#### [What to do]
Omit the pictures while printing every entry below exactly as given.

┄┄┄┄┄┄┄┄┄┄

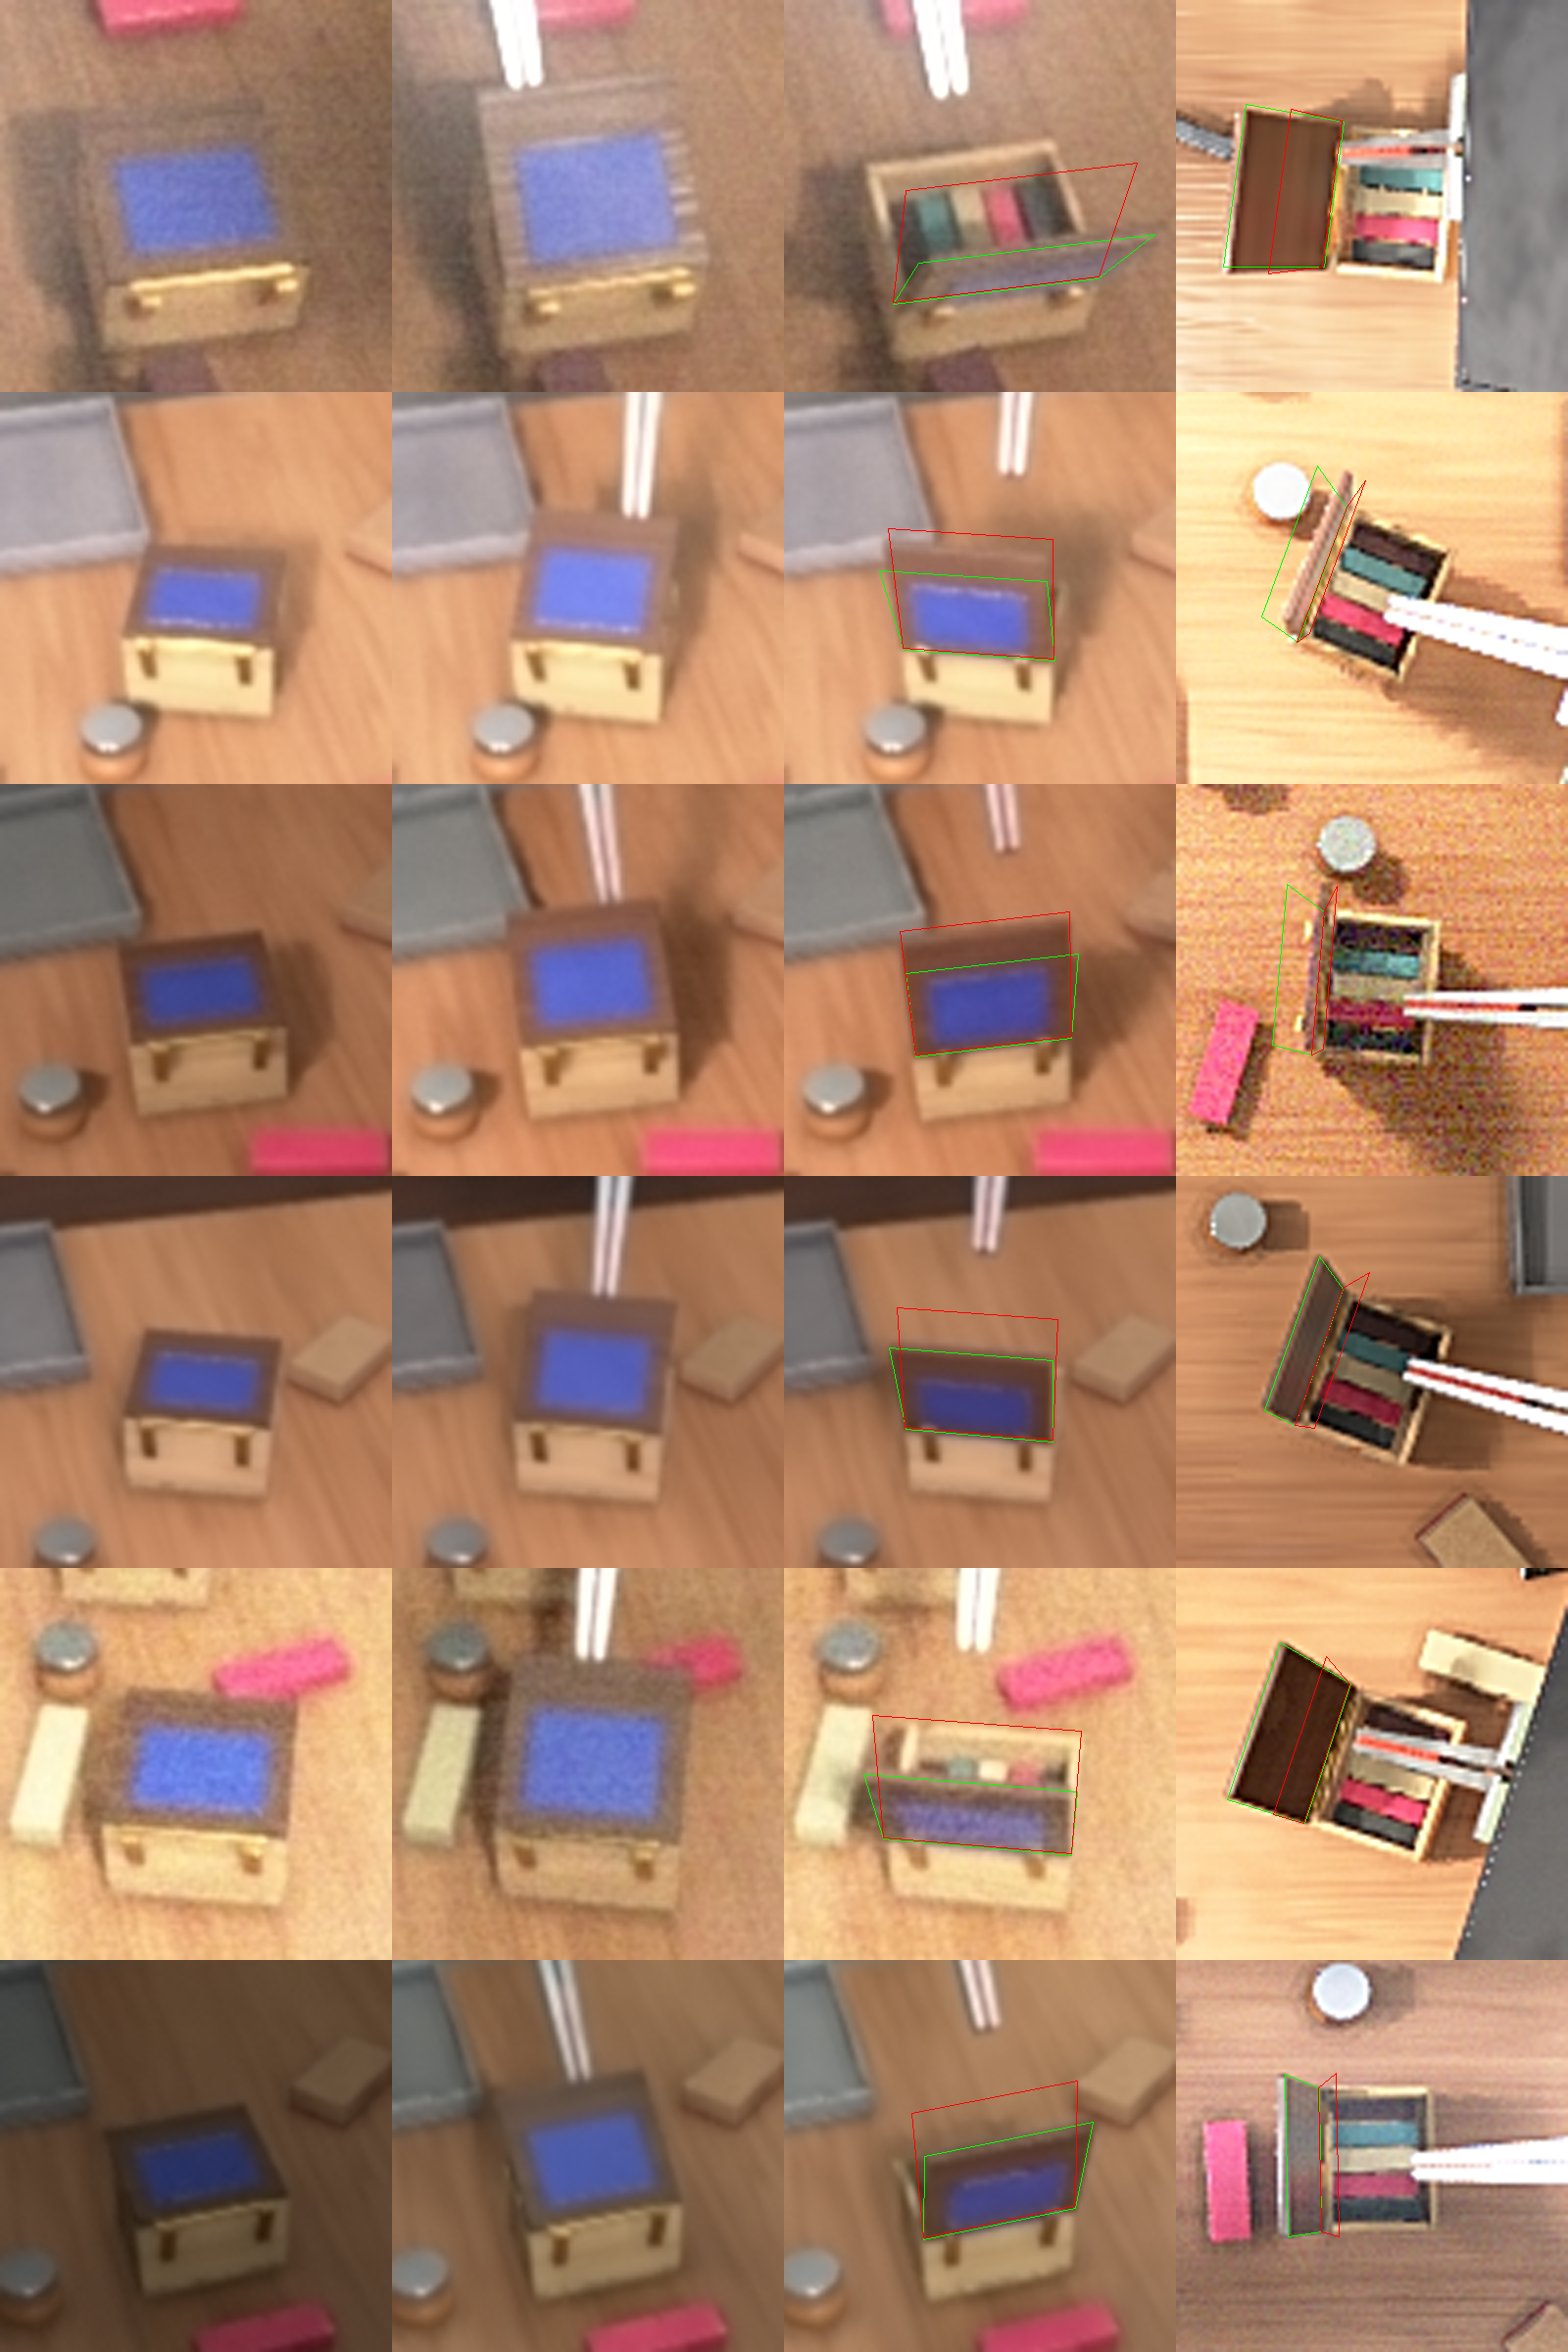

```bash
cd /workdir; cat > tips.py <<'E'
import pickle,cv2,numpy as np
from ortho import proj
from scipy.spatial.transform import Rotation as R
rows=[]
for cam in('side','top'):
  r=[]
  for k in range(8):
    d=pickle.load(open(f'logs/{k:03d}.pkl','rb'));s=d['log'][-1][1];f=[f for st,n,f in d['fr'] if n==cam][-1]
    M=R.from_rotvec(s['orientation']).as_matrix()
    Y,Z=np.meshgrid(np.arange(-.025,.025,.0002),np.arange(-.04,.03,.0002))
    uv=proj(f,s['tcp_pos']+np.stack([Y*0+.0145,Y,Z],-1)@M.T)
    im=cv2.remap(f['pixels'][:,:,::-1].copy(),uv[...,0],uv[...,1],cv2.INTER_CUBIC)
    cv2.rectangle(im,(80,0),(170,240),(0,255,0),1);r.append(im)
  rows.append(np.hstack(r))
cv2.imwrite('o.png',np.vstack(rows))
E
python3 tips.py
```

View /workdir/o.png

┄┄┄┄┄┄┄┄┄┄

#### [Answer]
```bash
cd /workdir; cat > tips.py <<'E'
import pickle,cv2,numpy as np
from ortho import proj
from scipy.spatial.transform import Rotation as R
rows=[]
for cam in('side','top'):
  r=[]
  for k in range(8):
    d=pickle.load(open(f'logs/{k:03d}.pkl','rb'));s=d['log'][-1][1];f=[f for st,n,f in d['fr'] if n==cam][-1]
    M=R.from_rotvec(s['orientation']).as_matrix()
    Y,Z=np.meshgrid(np.arange(-.025,.025,.0002),np.arange(-.04,.03,.0002))
    uv=proj(f,s['tcp_pos']+np.stack([Y*0+.0145,Y,Z],-1)@M.T)
    im=cv2.remap(f['pixels'][:,:,::-1].copy(),uv[...,0],uv[...,1],cv2.INTER_CUBIC)
    cv2.rectangle(im,(80,0),(170,240),(0,255,0),1);r.append(im)
  rows.append(np.hstack(r))
cv2.imwrite('o.png',np.vstack(rows))
E
python3 tips.py
```

View /workdir/o.png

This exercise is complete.